Intellectuals need to pay attention to the concepts that are used in their own fields, if nowhere else, and Aristotle was close to the peak of ancient Greek intellectual attainment.

"Aristotle invents a second word, being-at-work-staying-itself (entelecheia), converging with it in meaning, to sharpen and clarify his use of being-at-work, and he gives an array of examples in which we are meant to `see at a glance by means of analogy,' what it means (1048a 39)." (p. xxxix).

In the beginning of this book, ARISTOTLE'S METAPHYSICS, Translated by Joe Sachs, there is a Greek Glossary with 49 words or phrases on three pages, followed by an English Glossary of 43 words or phrases on eleven pages. "This is a slightly revised version of the glossary that appears with the translation of the PHYSICS, based upon those passages in which Aristotle explains and clarifies his own usage. Bekker page numbers from 184 to 267 refer to the PHYSICS; those from 980 to 1093 are in the METAPHYSICS." (p. xlix).

Chapters are short, especially in Book V (Book Delta), which Joe Sachs calls "Things Meant in More than One Way." This has usually been considered "a dictionary, but Aristotle himself, at the beginnings of Books VII and X, says that it is about the various ways things are meant. The point is not to define words but to collect and organize the distinct senses of important words meant in more than one way. These ambiguities are not verbal but inherent in things, and Aristotle steadfastly preserves them." (p. 77, n. 1).

I am not particularly fond of this book. If undergraduate college courses are meant to provide students with general outlook on likely events, and graduate schools at major universities are intended to select those students who want to qualify for cutting edge work in a highly specialized professional discipline, the works of Aristotle seem to be the high point of a Greek attempt to create an upper level above anything that had previously been considered possible. Alexander the Great, as a student of Aristotle, might be faulted for aspiring to far more than what could be useful, just as Heidegger seemed to be pushing for a German spirit that was sure to damn the rest of the world to misery when he assumed a place in the leadership of a German university backing Hitler and the Nazi party.

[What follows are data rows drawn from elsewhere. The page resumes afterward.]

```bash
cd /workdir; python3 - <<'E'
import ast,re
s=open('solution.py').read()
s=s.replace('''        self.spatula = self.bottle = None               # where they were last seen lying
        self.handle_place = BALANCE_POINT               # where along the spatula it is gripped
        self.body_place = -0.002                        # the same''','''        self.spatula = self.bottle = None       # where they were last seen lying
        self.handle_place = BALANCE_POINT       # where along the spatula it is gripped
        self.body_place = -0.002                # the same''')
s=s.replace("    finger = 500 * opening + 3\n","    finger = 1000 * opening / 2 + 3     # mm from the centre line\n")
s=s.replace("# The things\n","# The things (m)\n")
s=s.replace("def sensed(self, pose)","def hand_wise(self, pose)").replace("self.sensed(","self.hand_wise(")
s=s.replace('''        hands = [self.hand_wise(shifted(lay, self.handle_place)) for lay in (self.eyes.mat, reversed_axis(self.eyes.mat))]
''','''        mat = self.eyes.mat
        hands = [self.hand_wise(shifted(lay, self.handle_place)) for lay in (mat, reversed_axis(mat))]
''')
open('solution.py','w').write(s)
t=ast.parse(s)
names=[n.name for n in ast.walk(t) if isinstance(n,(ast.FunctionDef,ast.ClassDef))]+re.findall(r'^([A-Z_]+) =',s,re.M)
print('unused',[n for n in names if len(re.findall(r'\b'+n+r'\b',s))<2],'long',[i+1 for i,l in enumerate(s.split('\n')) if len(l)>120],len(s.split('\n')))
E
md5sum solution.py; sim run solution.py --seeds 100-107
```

I did not find Aristotle's approach to religion in Book VI to be inspiring, though it does seem to be intellectual. "But if there is anything that is everlasting and motionless and separate, . . .

"And while it is necessary that all causes be everlasting, these are so most of all, since they are responsible for what appears to us of the divine. Therefore there would be three sorts of contemplative philosophy, the mathematical, the natural, and the theological; for it is not hard to see that if the divine is present anywhere, it is present in a nature of this kind, and that the most honorable study must be about the most honorable class of things. The contemplative studies, then, are more worthy of choice than are the other kinds of knowledge, and this one is more worthy of choice than are the other contemplative studies." (pp. 110-111).

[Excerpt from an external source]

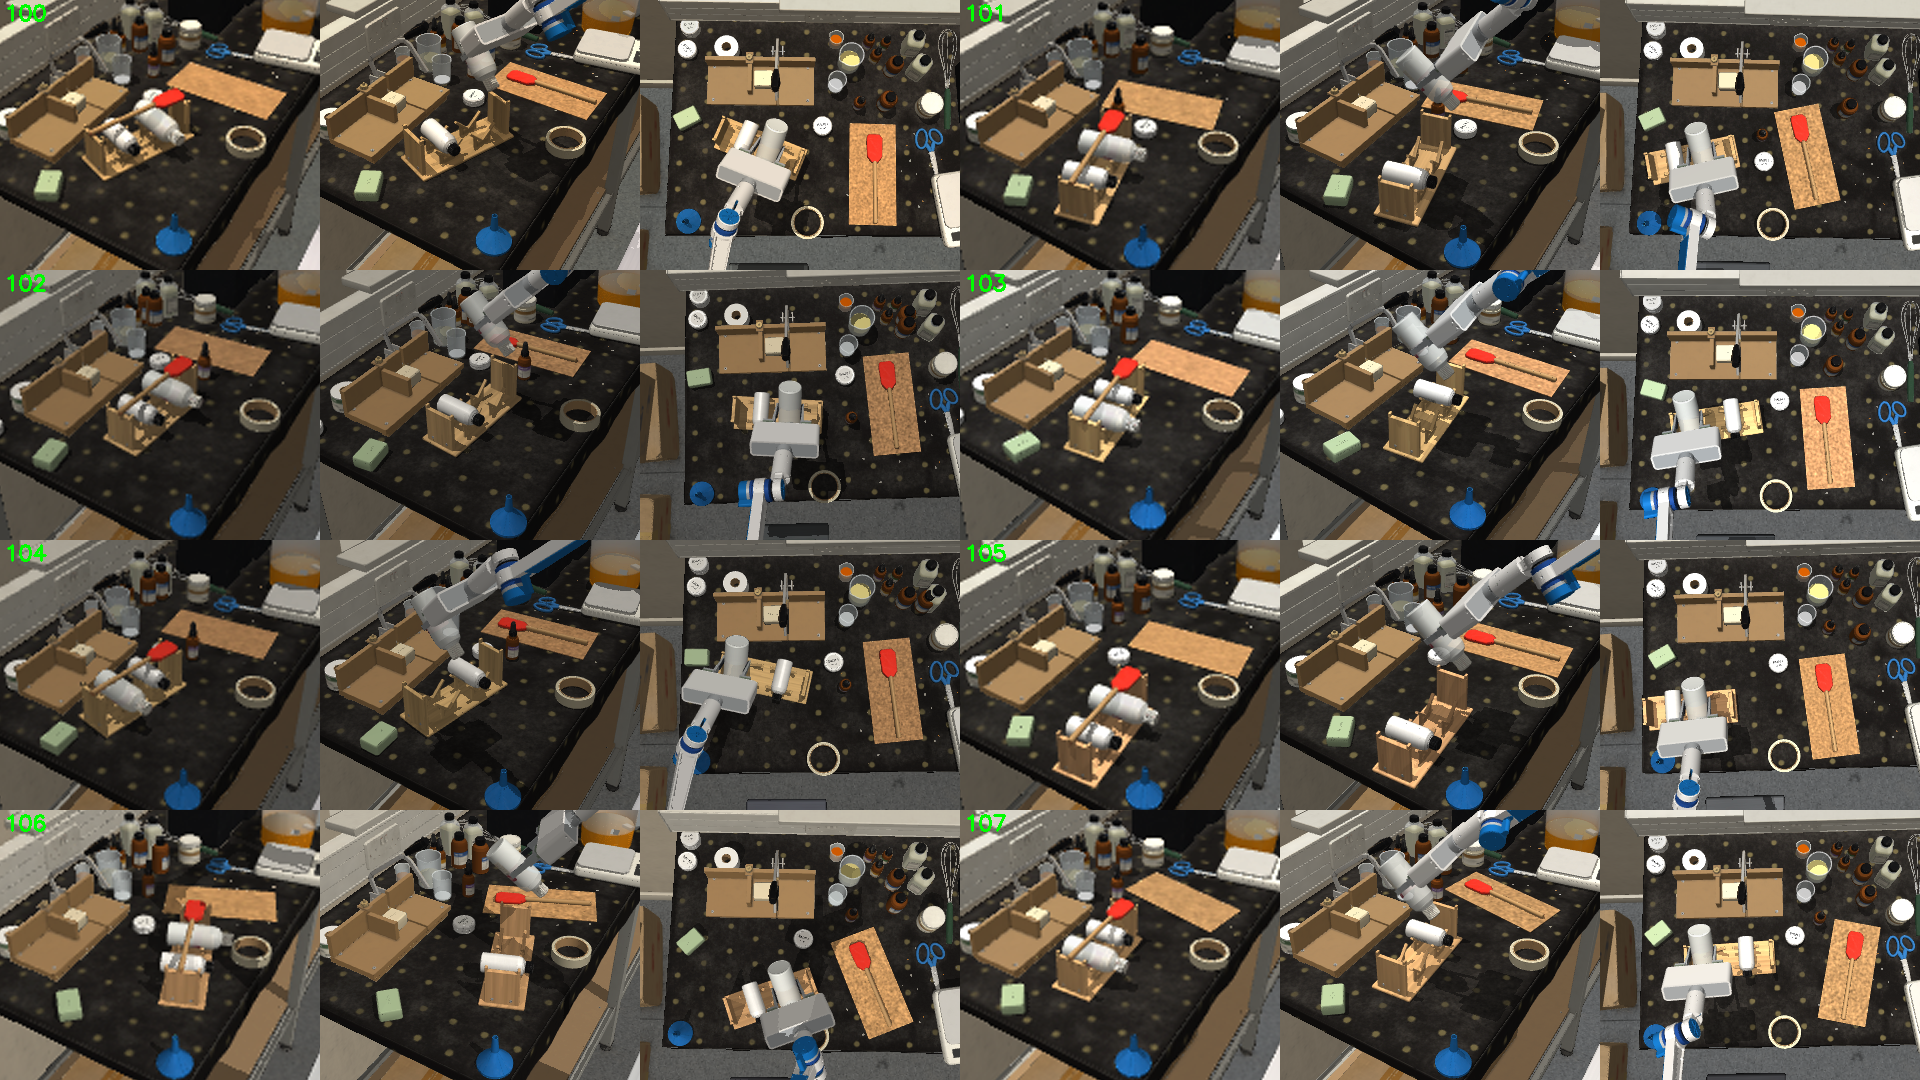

This is a nice priority for an established church to maintain its dignity, but it is far more ancient than modern. It is not clear how infinite his "triangle containing two right angles" (p. 112) is supposed to be. Even his attempts to tiptoe around the major stereotypes of ancient bookworms seem limp. "For instance, it is neither always nor for the most part that someone pale has a refined education, but since it sometimes happens, it will be incidental (or if not, everything would be by necessity)." (p. 113).

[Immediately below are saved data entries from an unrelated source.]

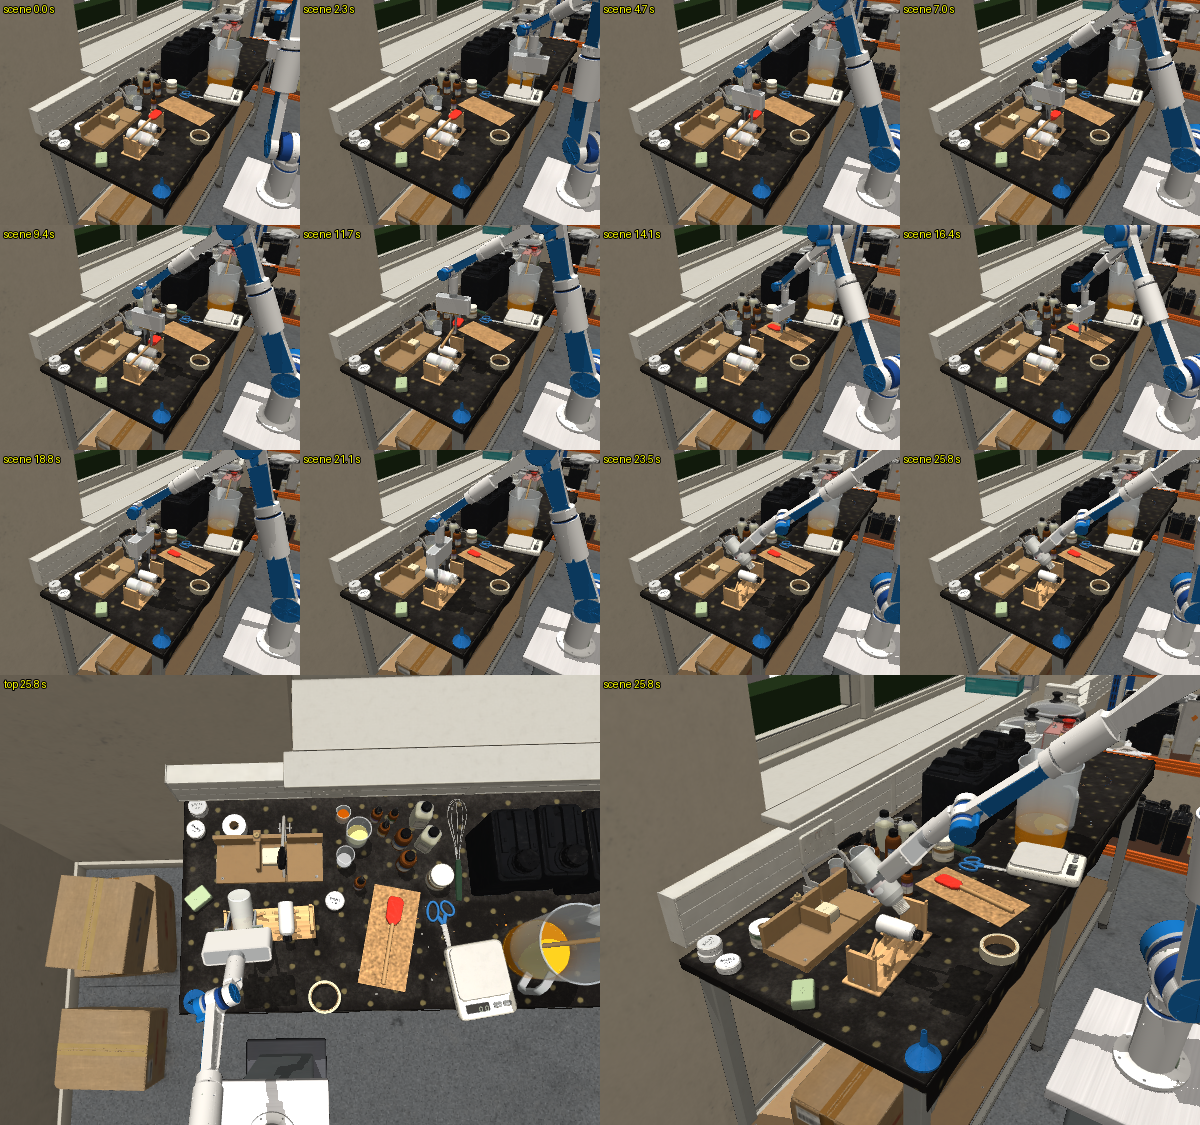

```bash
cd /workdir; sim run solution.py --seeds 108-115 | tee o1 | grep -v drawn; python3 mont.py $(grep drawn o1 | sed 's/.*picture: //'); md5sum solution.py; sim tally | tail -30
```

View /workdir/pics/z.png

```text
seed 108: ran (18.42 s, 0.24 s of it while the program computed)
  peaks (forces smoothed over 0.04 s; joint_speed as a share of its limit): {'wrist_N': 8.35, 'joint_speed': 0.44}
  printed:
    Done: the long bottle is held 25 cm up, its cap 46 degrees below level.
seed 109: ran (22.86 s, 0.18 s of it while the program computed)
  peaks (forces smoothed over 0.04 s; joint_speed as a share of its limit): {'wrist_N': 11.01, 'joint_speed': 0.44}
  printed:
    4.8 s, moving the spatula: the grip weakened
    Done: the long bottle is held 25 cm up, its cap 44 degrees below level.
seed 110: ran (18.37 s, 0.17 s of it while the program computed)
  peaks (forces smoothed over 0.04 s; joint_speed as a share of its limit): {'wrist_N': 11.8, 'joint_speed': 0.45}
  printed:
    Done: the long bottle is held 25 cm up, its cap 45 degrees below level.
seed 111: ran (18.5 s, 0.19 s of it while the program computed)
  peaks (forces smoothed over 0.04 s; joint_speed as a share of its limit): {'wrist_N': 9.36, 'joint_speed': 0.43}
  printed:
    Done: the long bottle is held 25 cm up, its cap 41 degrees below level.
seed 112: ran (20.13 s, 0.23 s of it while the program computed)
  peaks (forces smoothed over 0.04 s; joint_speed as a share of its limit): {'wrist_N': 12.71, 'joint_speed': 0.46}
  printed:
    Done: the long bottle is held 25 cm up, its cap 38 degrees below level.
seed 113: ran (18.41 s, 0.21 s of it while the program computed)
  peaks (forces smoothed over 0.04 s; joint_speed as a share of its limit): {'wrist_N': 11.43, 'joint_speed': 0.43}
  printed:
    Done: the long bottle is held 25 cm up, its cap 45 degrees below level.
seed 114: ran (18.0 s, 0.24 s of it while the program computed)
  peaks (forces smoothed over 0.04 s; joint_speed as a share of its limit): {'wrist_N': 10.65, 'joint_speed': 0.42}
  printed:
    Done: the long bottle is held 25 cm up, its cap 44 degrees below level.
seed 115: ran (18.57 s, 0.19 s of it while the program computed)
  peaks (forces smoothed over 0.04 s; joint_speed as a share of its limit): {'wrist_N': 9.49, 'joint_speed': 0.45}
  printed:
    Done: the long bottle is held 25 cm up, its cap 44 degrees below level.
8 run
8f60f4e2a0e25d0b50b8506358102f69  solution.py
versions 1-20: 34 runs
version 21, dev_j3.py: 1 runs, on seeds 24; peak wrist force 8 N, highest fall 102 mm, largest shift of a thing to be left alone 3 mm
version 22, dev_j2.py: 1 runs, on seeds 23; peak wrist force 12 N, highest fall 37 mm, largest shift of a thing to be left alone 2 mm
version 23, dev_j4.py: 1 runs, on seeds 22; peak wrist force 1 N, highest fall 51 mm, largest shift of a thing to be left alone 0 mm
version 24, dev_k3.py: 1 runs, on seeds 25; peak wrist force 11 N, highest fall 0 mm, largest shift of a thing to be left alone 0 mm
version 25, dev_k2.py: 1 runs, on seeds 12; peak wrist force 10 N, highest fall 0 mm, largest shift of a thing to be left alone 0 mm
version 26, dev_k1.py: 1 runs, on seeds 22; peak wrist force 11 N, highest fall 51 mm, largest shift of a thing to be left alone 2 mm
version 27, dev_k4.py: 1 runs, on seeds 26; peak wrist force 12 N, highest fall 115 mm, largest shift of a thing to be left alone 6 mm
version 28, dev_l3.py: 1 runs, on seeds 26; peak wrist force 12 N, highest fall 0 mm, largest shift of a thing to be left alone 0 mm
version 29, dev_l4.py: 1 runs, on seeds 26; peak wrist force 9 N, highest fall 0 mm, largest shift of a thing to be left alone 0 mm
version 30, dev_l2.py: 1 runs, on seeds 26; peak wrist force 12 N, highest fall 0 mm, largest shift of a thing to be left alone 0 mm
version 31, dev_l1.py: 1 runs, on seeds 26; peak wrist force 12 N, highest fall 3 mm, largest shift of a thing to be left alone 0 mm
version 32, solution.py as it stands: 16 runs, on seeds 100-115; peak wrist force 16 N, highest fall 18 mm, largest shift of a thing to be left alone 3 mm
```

The Index only mentions three pages in Aristotle's text for Socrates, though Aristotle often uses his name as an example: "And since Socrates exerted himself about ethical matters and not at all about the whole of nature," (p. 14) and "so that whether Socrates is or is not, one might become like Socrates, and it is obvious that it would be the same even if Socrates were everlasting." (p. 23). Two generations of seeking lessons from Socrates, ignoring whatever meaning the hemlock had, took place before we find Aristotle finally admitting "For there are two things one might justly credit Socrates with, arguments by example and universal definition," (p. 260). A real philosopher ought to do better than that.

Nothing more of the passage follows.